We need tough uncompromising Captains in our sporting teams, who lead from the front and are not scared to make decisions. He/She should be the one who disciplines team members for doing the wrong thing. Make the Captain accountable for on and off field behaviour. Then we will see some Leadership. Un-afraid, un-compromising.
We’ll thats enough out of me..Im off my soap box.
Richard Brockhurst said | August 25th 2009 @ 12:26pm | Report comment
The Wallabies got rolled by ths All Blacks?? The Wallabies got done by the ref !!
ExpatSin said | August 25th 2009 @ 1:35pm | Report comment
Carky, you must be an armchair psychopath, oops sorry psychologist. What a lot of dribble. The only thing I agree with is the constant excuses rolled out every time something goes wrong. Look at the last post from Richard. He blamed the ref, who if anything favored the Wallabies on the day. Boys just face facts. This team is a bunch of ego blotted under achievers. Full stop. I’ll never forget a post game interview this year with Phil Waugh after a losing Waratahs game. He went from blaming the weather, travel schedule, the draw, to finally having a sook about the media being too harsh on them as a team. Grow some balls bud. This mentality is epidemic within Ozzie culture. It’s always somebody else’s fault.
Campbell Watts said | August 25th 2009 @ 6:22pm | Report comment
I think you’re on the wrong website Clarky,
This is about all things sport – not societies problems dealing with alcohol and young people!!
Ben J said | August 25th 2009 @ 8:55pm | Report comment
Wait, I think Clarky is on to something. Australia, not many years ago was THE envy of world sport, punching way above it’s weight. Olympics, cricket, rugby etc, Australia was at the top of the pile. Australia had a desire to be regognised and hence poured millions into sport to lift it’s global profile. A few years on it has become too easy, mere kids have every oppurtunity their forebears never had. A culture of entitlement is not difficult to breed.
I just have to get this in: South Africa is now the number one ranked team in Rugby Union, Test & One day cricket. Marvellous. Pity about soccer though.
QC said | August 25th 2009 @ 9:11pm | Report comment
And it only gets worse for Australia,
They took a sound old ass whipping in the Basketball Oceania series tonight from the Tall Blacks 100-78 in Wellington.
Giving NZ the Ramsey Shield, after going down in the first match 84-77 the TBs neeed to win by 8 or more points and they surpassed that with ease against a highly fancied Australia even with the presence of NBA sta Nathan Jawai.
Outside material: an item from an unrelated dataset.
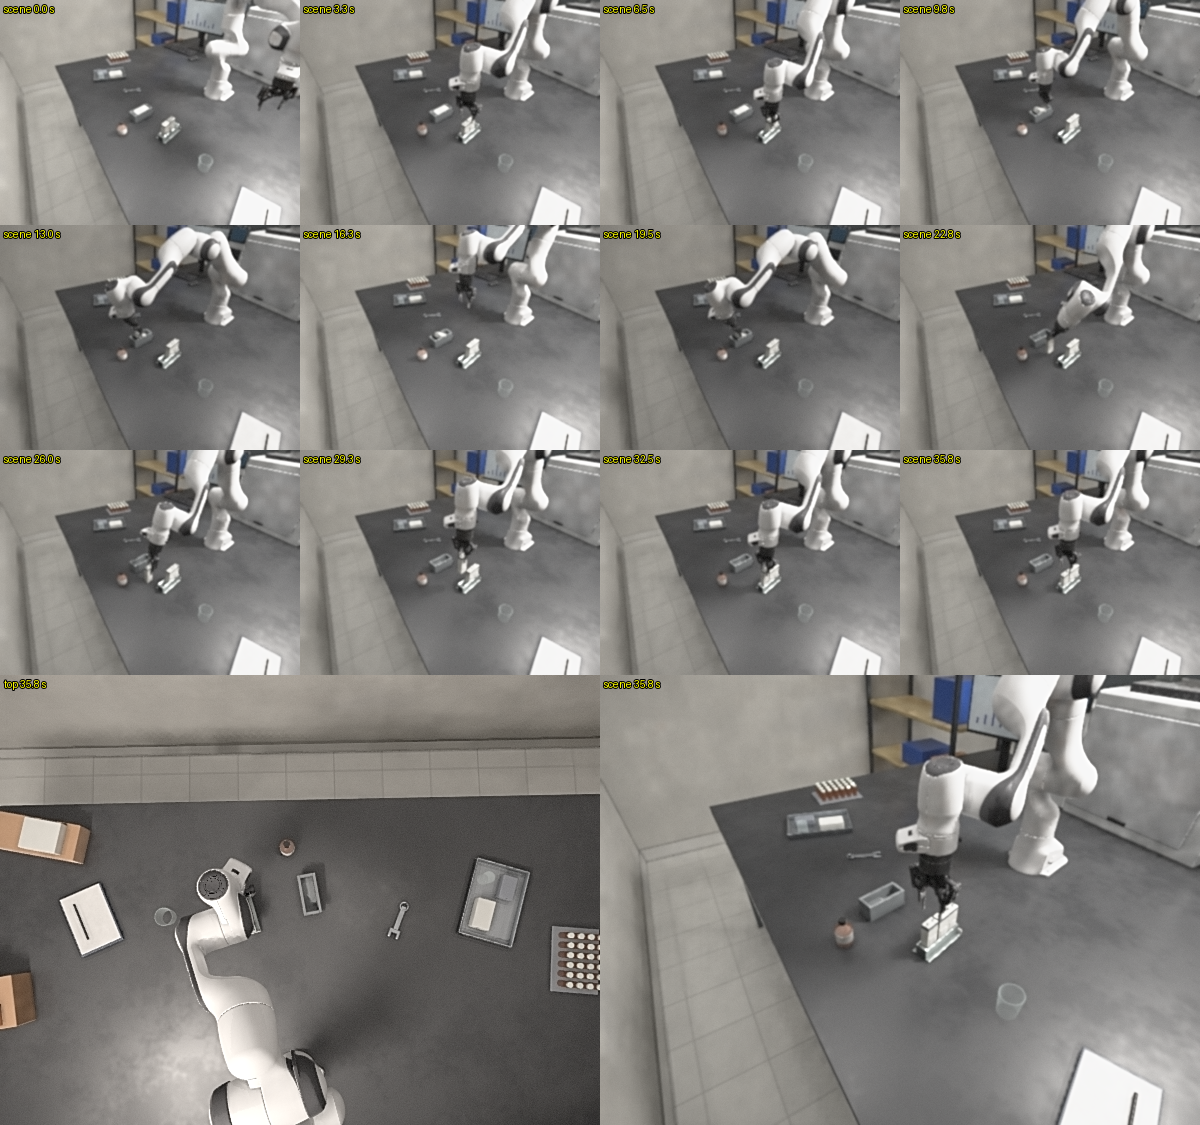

With the series win the Kiwis also take top Oceania ranking into the World Championship.
At least Australia still has swimming
Mushi said | August 26th 2009 @ 3:46pm | Report comment
We are talking about the same Nathan Jawai? The guy who has 19 minutes of NBA game time.
Now I know we throw the term “star” around loosely but that is an all time new record. Can we at least set a new rule you have to have played the equivalent of one full game before being regarded a star?
QC said | August 26th 2009 @ 4:18pm | Report comment
I am only repeating the words of your own commentators I think you might want to take the issue up with them. I’d never heard of the bloke but the big ups your own boys were giving him before the game would suggest he’s a rather important cog in the Boomers,
Funny how some try to dilute the tall Blacks achievement, another case of where the Aussies were highly fancied much like the RL world cup and they crumbled
Lauren said | August 25th 2009 @ 10:07pm | Report comment
Clarky I thing you are generalising quite a bit here. It seems you are putting the blame on the “young boys and girls” of this nation. If you want to talk accountability for ones actions, blaming the young “mentally weak” generation is a bit hypocritical. Gen Yers may have a bad reputation but from what I have witnessed (as a Gen Y myself), are a compassionate group of people who don’t really care to blame other people for things. We lost the Ashes because England were better, We lost the Bledisloe because NZ played better, nothing to do with societal influences.